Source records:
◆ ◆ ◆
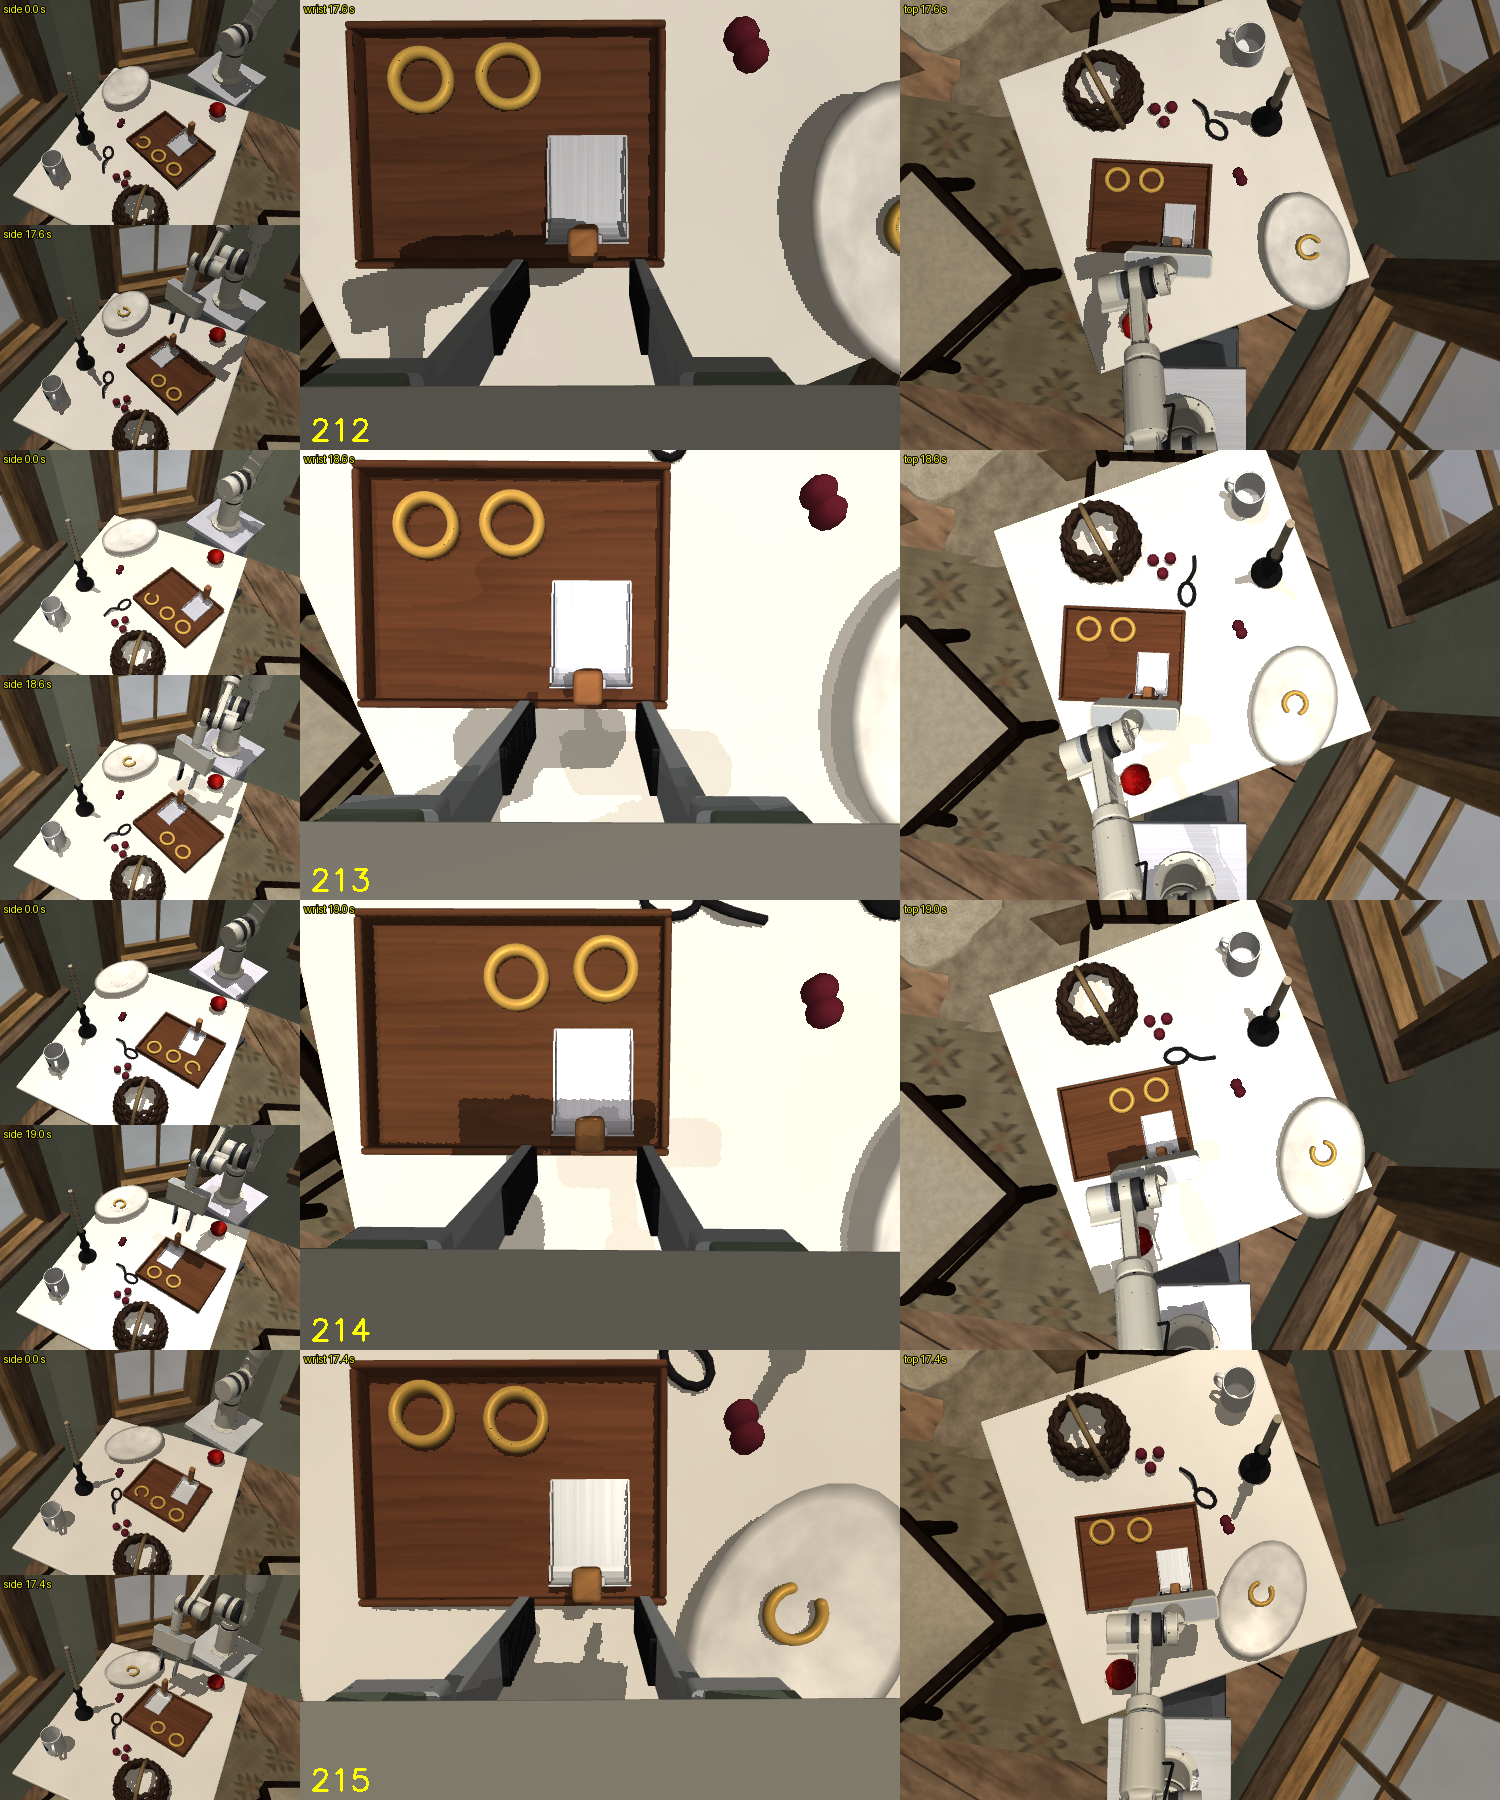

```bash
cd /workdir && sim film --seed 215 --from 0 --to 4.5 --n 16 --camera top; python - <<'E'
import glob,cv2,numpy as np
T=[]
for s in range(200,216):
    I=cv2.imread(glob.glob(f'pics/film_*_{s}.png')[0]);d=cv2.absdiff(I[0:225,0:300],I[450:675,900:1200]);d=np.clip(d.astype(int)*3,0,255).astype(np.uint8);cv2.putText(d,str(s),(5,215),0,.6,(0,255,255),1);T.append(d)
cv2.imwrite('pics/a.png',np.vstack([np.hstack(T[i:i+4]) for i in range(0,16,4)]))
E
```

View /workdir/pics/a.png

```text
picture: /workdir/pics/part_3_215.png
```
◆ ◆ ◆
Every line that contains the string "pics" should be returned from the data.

    I=cv2.imread(glob.glob(f'pics/film_*_{s}.png')[0]);d=cv2.absdiff(I[0:225,0:300],I[450:675,900:1200]);d=np.clip(d.astype(int)*3,0,255).astype(np.uint8);cv2.putText(d,str(s),(5,215),0,.6,(0,255,255),1);T.append(d)
cv2.imwrite('pics/a.png',np.vstack([np.hstack(T[i:i+4]) for i in range(0,16,4)]))
View /workdir/pics/a.png
picture: /workdir/pics/part_3_215.png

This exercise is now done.